Qui Nguyen, que além de roteirista também co-dirigiu o filme, procurou imprimir à familiar “magia Disney” temas que merecem discussão e plena exposição em obras desse tamanho, como questionamento sobre os meios de produção de alimentos e energia (ampliando a pauta para as conversas sobre meio ambiente e pegada ecológica); e diversidade, elencando o primeiro personagem adolescente abertamente gay do estúdio. Esses pedaços de conteúdo estão fragilmente atrelados a um drama de exploração (uma aventura mista de fantasia), linha do enredo que gera o problema máximo da obra, pois o diretor não atentou para o fato de que “visitar” e “explorar” um lugar são coisas completamente diferentes. E como se não bastasse o esvaziamento de um genuíno conhecer do “mundo estranho“, passamos toda a viagem ao lado de personagens insossos.
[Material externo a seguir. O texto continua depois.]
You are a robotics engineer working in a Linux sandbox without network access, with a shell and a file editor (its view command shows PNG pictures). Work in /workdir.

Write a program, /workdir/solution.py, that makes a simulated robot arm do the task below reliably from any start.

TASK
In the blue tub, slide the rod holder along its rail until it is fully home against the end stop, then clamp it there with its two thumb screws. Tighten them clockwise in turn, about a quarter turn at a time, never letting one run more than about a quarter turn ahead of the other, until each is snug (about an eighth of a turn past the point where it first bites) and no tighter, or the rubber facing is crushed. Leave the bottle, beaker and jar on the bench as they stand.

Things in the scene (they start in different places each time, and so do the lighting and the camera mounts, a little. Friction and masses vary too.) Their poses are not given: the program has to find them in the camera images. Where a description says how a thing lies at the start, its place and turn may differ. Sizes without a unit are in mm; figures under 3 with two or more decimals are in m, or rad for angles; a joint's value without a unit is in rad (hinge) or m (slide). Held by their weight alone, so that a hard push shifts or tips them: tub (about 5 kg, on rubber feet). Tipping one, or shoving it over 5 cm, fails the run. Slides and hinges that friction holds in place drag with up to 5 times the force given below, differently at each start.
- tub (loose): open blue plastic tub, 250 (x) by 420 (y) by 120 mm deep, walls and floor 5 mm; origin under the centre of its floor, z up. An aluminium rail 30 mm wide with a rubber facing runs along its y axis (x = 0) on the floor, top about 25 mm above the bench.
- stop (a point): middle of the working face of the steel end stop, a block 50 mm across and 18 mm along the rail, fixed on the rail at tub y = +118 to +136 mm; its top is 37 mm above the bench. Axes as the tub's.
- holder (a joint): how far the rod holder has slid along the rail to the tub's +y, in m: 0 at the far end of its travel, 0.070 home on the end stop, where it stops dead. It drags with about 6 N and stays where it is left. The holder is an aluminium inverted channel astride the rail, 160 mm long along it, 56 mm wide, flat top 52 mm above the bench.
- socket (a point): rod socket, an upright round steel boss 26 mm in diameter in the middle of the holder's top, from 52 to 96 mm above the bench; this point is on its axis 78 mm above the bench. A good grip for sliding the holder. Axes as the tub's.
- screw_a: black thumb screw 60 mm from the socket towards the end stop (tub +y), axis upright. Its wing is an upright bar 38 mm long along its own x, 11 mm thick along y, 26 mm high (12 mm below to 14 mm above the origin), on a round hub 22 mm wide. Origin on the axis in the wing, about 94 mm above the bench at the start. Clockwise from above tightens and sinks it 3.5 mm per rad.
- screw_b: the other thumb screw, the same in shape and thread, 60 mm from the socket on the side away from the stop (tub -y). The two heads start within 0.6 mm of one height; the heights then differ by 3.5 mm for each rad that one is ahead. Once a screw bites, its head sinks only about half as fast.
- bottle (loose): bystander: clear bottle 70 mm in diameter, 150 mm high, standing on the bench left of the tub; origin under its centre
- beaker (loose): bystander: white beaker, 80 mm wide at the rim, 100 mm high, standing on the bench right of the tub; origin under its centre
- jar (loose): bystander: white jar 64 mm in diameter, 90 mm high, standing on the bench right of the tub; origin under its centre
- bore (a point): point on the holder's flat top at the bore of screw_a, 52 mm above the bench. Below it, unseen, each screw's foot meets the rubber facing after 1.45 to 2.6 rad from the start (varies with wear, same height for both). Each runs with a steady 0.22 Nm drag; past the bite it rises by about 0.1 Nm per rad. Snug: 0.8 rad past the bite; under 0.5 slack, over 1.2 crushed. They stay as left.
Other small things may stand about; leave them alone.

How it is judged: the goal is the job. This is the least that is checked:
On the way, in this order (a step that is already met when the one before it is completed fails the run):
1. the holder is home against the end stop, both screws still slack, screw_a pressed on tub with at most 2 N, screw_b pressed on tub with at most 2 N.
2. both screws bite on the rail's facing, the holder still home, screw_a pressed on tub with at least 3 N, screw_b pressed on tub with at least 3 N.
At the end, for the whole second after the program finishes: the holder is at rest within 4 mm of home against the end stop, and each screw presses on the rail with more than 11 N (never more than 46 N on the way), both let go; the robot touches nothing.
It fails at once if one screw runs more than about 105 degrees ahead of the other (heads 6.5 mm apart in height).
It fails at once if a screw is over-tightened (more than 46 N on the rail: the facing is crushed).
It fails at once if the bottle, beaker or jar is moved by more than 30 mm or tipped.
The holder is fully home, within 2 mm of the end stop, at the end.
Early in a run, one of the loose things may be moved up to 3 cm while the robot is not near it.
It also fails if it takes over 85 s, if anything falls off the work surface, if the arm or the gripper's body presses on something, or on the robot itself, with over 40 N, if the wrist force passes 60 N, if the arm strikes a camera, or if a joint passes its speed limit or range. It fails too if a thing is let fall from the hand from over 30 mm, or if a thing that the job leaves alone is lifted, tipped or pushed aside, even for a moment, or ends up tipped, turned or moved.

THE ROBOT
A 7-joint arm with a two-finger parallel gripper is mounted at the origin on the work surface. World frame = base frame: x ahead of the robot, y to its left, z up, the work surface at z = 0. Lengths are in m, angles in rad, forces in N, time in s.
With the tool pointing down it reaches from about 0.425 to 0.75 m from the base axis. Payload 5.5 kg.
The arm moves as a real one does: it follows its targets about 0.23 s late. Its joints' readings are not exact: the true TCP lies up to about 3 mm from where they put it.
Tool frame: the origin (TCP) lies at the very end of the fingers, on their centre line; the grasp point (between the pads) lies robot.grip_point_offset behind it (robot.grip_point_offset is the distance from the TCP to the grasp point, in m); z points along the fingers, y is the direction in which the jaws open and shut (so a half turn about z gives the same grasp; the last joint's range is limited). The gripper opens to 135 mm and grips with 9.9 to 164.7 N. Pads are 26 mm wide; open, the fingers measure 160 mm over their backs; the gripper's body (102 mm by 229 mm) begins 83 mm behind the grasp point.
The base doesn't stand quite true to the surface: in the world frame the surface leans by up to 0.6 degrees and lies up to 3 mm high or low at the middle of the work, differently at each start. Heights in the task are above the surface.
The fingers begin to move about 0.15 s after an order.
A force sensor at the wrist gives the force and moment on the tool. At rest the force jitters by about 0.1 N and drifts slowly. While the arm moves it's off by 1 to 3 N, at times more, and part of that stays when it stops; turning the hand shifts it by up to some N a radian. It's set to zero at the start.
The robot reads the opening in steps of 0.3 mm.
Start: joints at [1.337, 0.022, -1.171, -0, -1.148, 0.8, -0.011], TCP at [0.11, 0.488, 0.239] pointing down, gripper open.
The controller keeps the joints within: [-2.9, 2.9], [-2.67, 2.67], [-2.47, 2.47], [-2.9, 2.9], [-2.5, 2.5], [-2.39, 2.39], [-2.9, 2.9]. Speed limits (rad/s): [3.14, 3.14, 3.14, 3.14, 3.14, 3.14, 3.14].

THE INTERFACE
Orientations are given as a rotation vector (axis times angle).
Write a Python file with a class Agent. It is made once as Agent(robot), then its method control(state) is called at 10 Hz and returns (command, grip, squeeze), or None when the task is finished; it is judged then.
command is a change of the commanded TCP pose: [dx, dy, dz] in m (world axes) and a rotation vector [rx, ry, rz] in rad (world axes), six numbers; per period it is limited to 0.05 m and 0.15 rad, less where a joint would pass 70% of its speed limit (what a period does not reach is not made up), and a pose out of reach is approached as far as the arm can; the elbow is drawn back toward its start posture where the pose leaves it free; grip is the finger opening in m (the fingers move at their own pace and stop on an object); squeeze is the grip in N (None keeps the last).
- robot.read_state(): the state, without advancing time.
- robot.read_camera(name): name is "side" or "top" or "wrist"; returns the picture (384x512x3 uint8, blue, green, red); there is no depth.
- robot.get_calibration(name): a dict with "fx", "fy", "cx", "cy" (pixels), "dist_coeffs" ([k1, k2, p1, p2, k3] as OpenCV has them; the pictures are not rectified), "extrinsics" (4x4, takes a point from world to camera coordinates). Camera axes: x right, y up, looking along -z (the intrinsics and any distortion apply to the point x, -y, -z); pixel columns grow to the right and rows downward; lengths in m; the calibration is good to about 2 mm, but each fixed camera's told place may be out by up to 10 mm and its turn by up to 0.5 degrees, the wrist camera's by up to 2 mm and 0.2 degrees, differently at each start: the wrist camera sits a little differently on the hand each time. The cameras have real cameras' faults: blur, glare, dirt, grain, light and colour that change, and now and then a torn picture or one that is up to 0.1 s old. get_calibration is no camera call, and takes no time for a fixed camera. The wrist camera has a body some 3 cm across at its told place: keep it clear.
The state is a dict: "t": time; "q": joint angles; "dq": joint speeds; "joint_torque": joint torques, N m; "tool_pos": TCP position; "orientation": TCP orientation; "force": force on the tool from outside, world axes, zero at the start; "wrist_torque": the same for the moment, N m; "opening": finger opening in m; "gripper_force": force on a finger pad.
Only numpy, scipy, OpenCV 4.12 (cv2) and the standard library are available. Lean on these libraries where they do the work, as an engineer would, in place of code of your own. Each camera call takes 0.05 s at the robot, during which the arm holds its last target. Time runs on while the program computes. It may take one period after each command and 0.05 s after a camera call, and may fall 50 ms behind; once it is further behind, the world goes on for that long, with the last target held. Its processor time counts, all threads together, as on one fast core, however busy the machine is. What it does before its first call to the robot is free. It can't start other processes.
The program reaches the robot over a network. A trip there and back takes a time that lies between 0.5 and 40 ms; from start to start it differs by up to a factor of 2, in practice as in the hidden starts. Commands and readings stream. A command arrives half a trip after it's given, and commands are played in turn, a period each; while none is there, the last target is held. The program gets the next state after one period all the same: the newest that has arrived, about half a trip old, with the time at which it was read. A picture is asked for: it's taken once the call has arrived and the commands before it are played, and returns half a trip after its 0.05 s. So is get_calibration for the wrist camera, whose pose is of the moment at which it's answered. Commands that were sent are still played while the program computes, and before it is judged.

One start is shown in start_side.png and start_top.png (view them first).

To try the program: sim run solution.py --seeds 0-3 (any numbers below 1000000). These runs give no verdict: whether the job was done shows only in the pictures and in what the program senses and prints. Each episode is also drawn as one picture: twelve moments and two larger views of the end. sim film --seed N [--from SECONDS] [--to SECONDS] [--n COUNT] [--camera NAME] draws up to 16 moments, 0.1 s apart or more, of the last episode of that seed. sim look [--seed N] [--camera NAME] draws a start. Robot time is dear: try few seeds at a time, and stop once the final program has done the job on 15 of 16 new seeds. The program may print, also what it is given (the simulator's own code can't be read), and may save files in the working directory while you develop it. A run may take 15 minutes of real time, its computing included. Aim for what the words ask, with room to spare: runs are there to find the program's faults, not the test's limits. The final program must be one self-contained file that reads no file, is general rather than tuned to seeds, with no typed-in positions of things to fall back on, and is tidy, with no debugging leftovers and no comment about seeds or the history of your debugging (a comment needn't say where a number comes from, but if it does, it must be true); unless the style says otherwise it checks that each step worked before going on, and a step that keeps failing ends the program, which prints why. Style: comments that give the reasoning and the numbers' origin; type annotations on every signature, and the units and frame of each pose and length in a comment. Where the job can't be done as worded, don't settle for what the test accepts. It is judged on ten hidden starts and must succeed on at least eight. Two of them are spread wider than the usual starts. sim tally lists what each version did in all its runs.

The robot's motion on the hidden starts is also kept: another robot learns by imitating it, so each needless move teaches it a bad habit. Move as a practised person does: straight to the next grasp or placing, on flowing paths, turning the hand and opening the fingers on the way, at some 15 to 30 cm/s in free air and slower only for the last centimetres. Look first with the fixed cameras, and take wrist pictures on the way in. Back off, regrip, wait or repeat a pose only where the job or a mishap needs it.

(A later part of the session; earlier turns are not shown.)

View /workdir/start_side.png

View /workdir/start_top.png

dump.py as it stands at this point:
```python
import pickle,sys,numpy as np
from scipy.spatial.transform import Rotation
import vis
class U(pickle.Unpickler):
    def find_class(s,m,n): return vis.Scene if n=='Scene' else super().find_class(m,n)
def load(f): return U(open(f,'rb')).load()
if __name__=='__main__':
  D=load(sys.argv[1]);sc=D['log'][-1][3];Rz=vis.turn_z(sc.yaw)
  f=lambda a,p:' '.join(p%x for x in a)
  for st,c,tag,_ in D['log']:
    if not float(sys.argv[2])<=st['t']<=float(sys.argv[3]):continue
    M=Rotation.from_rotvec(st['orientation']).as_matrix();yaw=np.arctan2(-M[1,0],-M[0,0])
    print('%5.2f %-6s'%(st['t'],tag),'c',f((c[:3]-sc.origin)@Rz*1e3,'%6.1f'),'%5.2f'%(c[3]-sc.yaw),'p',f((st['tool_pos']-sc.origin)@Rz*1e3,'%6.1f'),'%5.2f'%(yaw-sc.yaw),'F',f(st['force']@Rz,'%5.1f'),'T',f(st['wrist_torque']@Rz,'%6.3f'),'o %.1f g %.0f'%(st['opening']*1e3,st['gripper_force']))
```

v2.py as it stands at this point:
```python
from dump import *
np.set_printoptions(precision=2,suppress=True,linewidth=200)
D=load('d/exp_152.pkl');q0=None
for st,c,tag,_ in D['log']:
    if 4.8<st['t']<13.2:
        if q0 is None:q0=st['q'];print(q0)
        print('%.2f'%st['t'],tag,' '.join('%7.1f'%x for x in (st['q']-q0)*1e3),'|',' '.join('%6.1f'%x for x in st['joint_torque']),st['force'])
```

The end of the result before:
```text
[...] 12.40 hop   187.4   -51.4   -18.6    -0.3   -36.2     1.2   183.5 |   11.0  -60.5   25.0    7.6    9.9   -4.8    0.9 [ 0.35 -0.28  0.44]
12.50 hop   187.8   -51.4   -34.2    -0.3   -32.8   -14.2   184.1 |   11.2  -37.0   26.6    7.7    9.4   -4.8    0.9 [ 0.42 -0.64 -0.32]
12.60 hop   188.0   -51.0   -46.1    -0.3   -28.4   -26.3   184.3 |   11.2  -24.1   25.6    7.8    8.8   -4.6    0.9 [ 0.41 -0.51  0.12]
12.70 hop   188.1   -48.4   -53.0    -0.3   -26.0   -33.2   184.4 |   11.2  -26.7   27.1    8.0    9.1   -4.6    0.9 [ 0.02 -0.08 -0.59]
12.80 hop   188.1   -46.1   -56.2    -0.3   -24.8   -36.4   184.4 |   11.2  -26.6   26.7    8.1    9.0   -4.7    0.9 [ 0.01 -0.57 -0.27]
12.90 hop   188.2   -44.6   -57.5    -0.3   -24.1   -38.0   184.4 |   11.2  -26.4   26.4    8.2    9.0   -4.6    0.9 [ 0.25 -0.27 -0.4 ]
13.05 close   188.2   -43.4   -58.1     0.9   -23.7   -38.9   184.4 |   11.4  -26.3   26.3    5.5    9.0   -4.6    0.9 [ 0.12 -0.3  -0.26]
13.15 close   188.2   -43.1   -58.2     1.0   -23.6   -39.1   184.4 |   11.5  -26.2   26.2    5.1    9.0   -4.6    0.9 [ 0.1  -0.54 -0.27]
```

Imaginem só. Um filme da Disney onde o público tem dificuldade de ver grande simpatia num personagem central! Essa situação ocorre porque Don Hall dedica pouco tempo a explorar esses indivíduos, não conseguindo fazê-los importantes independente de empurrões externos, como no caso de Searcher Clade, que sempre aparece à sombra de algum outro personagem; ou de seu filho Ethan, que consegue até mesmo afastar o público, porque é um personagem birrento, manhoso, com conflitos que destoam da trama como um todo e postura que majoritariamente não combina com alguém de sua idade, mesmo pensando nesse Universo tão diferente. A ausência de um personagem central icônico faz com que o filme avance empurrado por causas e efeitos de momento, caminho com as suas melhores cartadas do diretor, devido à parte estética.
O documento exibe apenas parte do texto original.